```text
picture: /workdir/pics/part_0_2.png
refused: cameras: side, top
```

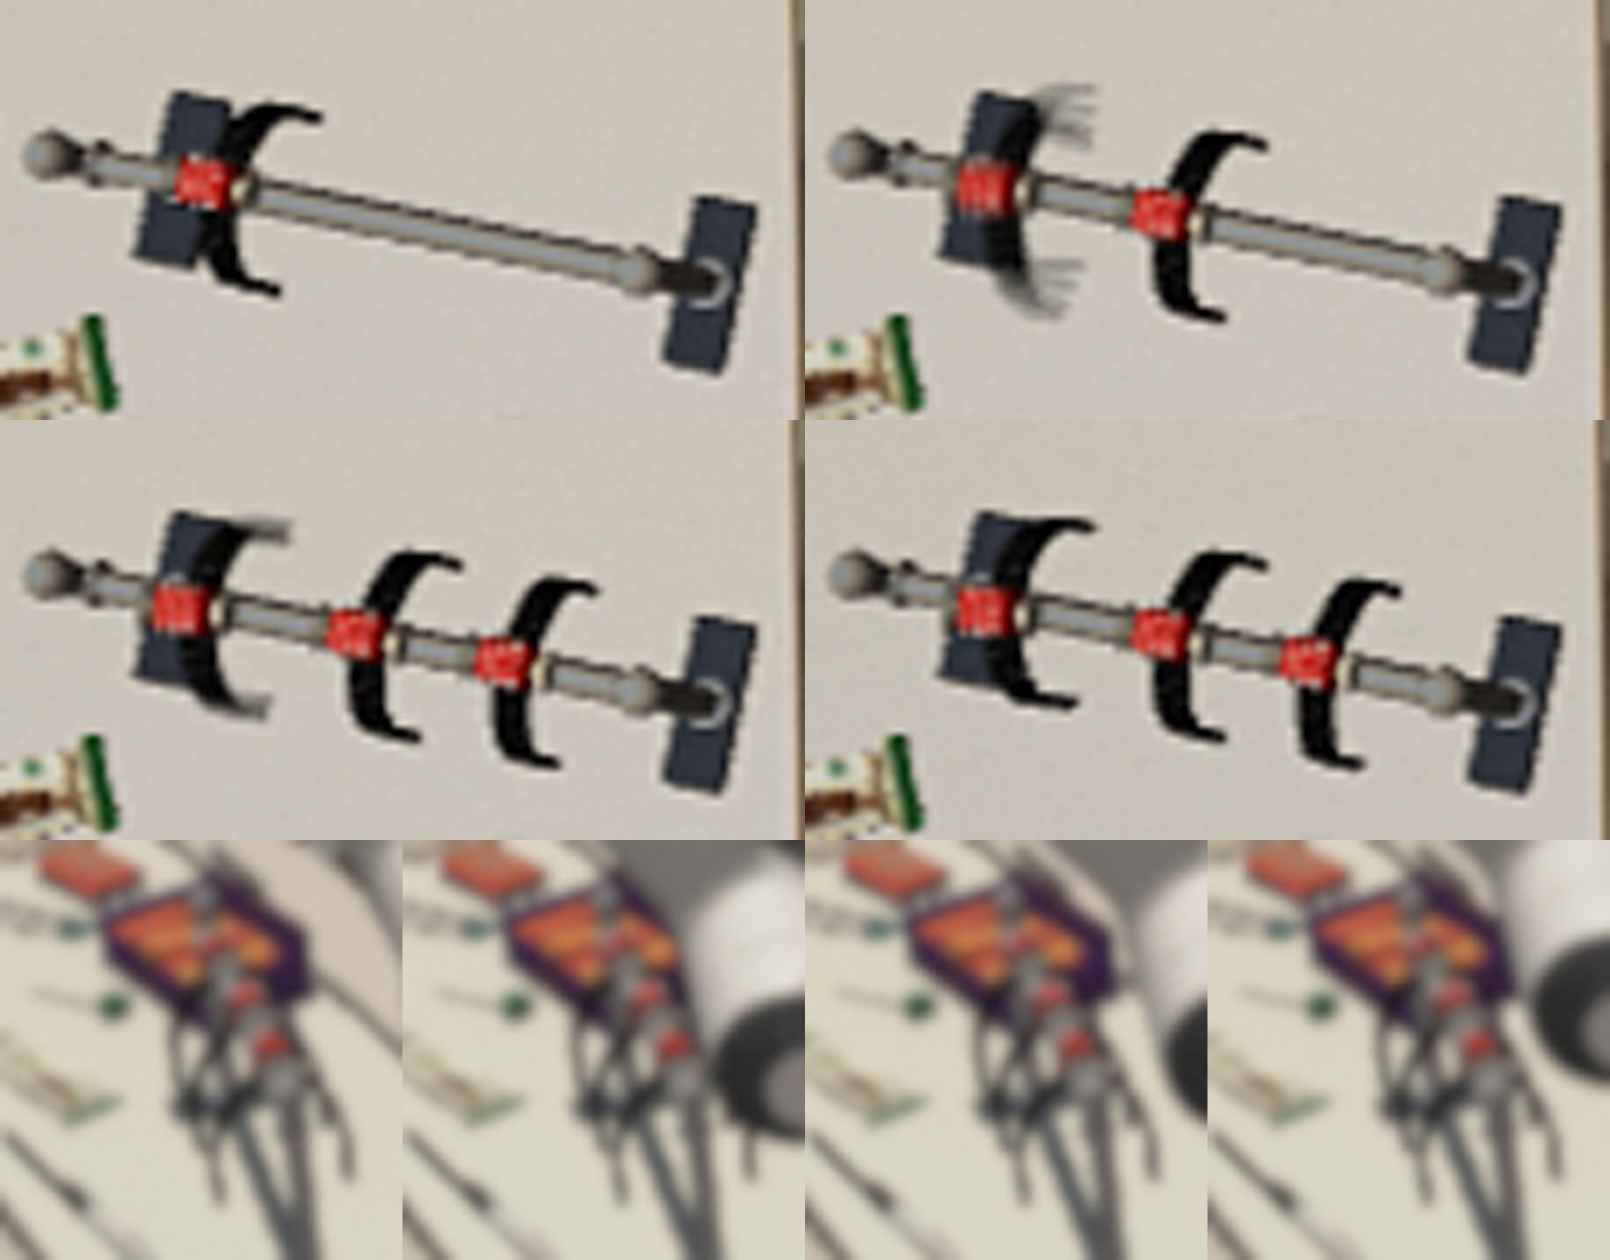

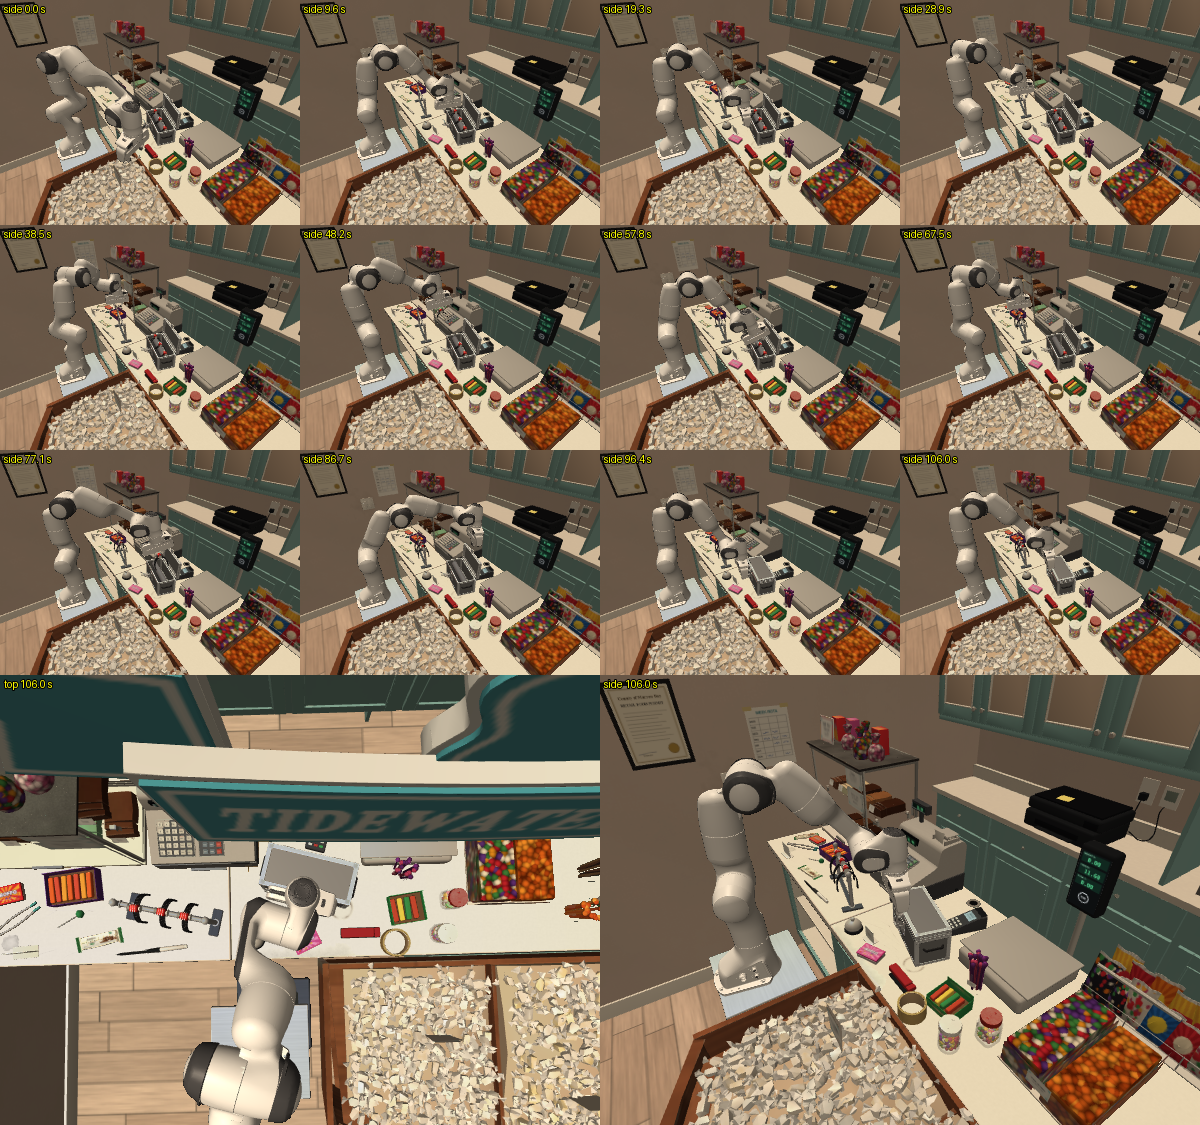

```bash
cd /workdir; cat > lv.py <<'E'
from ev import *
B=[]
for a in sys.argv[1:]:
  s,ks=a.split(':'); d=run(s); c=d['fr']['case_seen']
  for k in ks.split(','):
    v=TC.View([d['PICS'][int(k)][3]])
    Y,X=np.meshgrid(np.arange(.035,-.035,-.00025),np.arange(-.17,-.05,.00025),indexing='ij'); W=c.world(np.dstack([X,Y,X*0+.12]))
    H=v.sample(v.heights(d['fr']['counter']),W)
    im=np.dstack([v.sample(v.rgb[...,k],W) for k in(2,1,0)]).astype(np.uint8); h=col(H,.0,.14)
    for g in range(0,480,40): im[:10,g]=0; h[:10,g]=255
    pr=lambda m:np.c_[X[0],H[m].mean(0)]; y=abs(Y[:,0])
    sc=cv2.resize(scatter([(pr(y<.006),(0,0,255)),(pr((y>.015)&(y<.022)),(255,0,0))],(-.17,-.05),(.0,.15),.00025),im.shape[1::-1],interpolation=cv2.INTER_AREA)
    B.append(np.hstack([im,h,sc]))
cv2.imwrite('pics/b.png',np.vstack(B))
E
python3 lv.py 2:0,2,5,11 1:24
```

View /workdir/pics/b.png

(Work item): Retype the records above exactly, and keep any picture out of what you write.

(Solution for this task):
```text
picture: /workdir/pics/part_0_2.png
refused: cameras: side, top
```



```bash
cd /workdir; cat > lv.py <<'E'
from ev import *
B=[]
for a in sys.argv[1:]:
  s,ks=a.split(':'); d=run(s); c=d['fr']['case_seen']
  for k in ks.split(','):
    v=TC.View([d['PICS'][int(k)][3]])
    Y,X=np.meshgrid(np.arange(.035,-.035,-.00025),np.arange(-.17,-.05,.00025),indexing='ij'); W=c.world(np.dstack([X,Y,X*0+.12]))
    H=v.sample(v.heights(d['fr']['counter']),W)
    im=np.dstack([v.sample(v.rgb[...,k],W) for k in(2,1,0)]).astype(np.uint8); h=col(H,.0,.14)
    for g in range(0,480,40): im[:10,g]=0; h[:10,g]=255
    pr=lambda m:np.c_[X[0],H[m].mean(0)]; y=abs(Y[:,0])
    sc=cv2.resize(scatter([(pr(y<.006),(0,0,255)),(pr((y>.015)&(y<.022)),(255,0,0))],(-.17,-.05),(.0,.15),.00025),im.shape[1::-1],interpolation=cv2.INTER_AREA)
    B.append(np.hstack([im,h,sc]))
cv2.imwrite('pics/b.png',np.vstack(B))
E
python3 lv.py 2:0,2,5,11 1:24
```

View /workdir/pics/b.png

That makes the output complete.